23 December 2008

Sinatra: No (X-)mas! No (X-)mas!

On Tuesday, 23 December, I did my annual WFCS Christmas radio show on "Frank, Gil, and Friends," during which I played a good chunk of Sinatra's official Christmas albums from Capitol and Reprise Records.

While I'm a huge Sinatra fan (why else would I have hosted a Sinatra program for the past 15 years and published two books?), I've never warmed to his post-Columbia Christmas recordings.

To put it bluntly, they ain't Bing (or even Andy Williams, for that matter). Only yesterday's show brought out the "why" to me. Unlike almost everything else he recorded (and, most certainly, unlike his very best songs), I don't believe a word he's singing.

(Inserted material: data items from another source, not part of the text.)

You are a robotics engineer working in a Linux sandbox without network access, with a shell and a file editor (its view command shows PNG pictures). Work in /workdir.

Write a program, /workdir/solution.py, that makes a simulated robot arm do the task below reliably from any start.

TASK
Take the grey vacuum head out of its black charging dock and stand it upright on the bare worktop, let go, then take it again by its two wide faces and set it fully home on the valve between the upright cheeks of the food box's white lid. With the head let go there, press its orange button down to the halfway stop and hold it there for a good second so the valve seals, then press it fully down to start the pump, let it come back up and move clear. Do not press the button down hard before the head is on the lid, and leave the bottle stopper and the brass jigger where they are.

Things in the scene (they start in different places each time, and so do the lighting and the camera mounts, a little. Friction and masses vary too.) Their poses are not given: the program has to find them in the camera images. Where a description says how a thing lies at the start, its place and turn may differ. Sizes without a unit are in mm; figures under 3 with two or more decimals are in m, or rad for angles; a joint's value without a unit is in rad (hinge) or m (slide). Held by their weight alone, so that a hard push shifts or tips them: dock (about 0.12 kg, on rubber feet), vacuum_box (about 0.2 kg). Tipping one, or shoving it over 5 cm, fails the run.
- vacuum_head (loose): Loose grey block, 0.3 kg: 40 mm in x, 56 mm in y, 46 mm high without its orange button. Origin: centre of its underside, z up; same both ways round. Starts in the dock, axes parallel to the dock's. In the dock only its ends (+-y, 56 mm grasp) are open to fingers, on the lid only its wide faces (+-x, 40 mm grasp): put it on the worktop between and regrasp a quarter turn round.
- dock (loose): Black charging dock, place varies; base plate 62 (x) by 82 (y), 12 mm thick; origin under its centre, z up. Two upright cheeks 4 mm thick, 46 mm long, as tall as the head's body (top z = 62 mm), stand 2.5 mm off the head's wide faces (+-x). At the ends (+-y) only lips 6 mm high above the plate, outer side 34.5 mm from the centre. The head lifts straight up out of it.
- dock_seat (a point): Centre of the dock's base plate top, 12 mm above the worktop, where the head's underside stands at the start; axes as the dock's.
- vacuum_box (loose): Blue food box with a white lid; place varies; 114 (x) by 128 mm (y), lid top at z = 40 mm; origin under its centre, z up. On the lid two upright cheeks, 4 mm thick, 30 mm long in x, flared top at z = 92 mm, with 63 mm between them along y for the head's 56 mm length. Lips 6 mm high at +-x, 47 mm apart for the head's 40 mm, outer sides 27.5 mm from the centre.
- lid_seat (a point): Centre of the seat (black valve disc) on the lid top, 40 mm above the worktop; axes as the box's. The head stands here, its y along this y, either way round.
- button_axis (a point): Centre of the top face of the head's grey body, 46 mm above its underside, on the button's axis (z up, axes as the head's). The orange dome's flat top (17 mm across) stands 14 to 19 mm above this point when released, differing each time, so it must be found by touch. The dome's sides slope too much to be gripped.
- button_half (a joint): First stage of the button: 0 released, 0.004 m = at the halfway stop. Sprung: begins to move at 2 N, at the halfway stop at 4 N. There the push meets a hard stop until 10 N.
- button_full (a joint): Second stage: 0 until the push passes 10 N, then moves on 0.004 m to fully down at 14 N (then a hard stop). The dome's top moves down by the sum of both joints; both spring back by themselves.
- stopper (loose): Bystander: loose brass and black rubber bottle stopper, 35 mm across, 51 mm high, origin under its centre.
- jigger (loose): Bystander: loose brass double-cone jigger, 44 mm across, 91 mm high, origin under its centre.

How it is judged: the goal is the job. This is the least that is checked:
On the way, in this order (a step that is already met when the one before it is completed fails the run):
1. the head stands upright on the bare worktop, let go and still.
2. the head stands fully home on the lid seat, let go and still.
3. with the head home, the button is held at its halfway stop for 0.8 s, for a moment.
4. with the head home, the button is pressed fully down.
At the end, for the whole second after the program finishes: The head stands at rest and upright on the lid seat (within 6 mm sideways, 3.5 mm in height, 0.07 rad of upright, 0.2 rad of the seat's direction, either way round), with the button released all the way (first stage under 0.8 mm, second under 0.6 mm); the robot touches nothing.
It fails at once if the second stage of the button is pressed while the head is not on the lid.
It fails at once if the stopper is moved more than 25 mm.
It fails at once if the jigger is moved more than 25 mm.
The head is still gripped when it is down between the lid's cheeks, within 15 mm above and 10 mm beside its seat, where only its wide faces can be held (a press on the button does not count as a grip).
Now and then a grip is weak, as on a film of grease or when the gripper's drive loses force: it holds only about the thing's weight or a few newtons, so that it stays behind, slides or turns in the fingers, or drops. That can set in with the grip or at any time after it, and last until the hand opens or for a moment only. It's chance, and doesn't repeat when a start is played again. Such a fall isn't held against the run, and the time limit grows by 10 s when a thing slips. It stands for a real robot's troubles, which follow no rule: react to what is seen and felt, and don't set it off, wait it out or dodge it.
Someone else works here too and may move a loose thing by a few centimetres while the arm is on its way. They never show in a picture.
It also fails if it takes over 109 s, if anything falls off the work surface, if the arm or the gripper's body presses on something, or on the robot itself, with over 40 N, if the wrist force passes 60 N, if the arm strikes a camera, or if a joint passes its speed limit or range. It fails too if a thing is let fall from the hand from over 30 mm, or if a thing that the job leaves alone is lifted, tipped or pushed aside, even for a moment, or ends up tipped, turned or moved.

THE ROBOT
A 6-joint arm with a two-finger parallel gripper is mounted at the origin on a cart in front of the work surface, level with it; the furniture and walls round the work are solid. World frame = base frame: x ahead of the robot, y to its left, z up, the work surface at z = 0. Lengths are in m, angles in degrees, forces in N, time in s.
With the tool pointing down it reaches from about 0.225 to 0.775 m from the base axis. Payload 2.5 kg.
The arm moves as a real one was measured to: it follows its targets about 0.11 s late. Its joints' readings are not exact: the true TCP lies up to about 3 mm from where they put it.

If, as is commonly believed (and, to my mind, as is correct), Sinatra's remarkable strength as an interpretative performer comes from telling stories through his songs, and if, in doing so, he makes his audience believe he's telling those stories to each of them alone, then way too much of A Jolly Christmas from Frank Sinatra, arranged by Gordon Jenkins (1957), Twelve Songs of Christmas (with Bing Crosby and Fred Waring) (1964), and The Sinatra Family Wishes You a Very Merry Christmas (1968), sounds as if he's reading a phonebook into a megaphone on Main Street. Almost none of the recordings, and certainly none of the traditional hymns or carols he recorded in the '50s and '60s, is subtle, sincere, or intimate...which may be a tall order for any singer, but he IS Frank Sinatra, so it should NOT be too tall an order for him.

Aside from "Mistletoe and Holly" and "The Christmas Waltz," both written specifically for him, the songs come off stiff and stagy: too somber to be enjoyed (much less joyous), not heartfelt enough to be heartwarming, or too kitschy to ring true. The frequent choral arrangements don't help the intimacy, but, even alone, he never actually convinces me that it matters whether "All ye Faithful" actually come or whether "It" indeed "Came Upon the Midnight Clear."

His recording for Columbia Records in the '40s fare far better, perhaps due to his more angelic voice and swell Axel Stordahl arrangements, but Sinatra seems equally comfortable balladeering -- e.g., "Christmas Dreaming (A Little Early This Year)" -- and swinging -- e.g., "Santa Claus is Coming to Town."

Most importantly, however, the proof that they work is plain: I believe.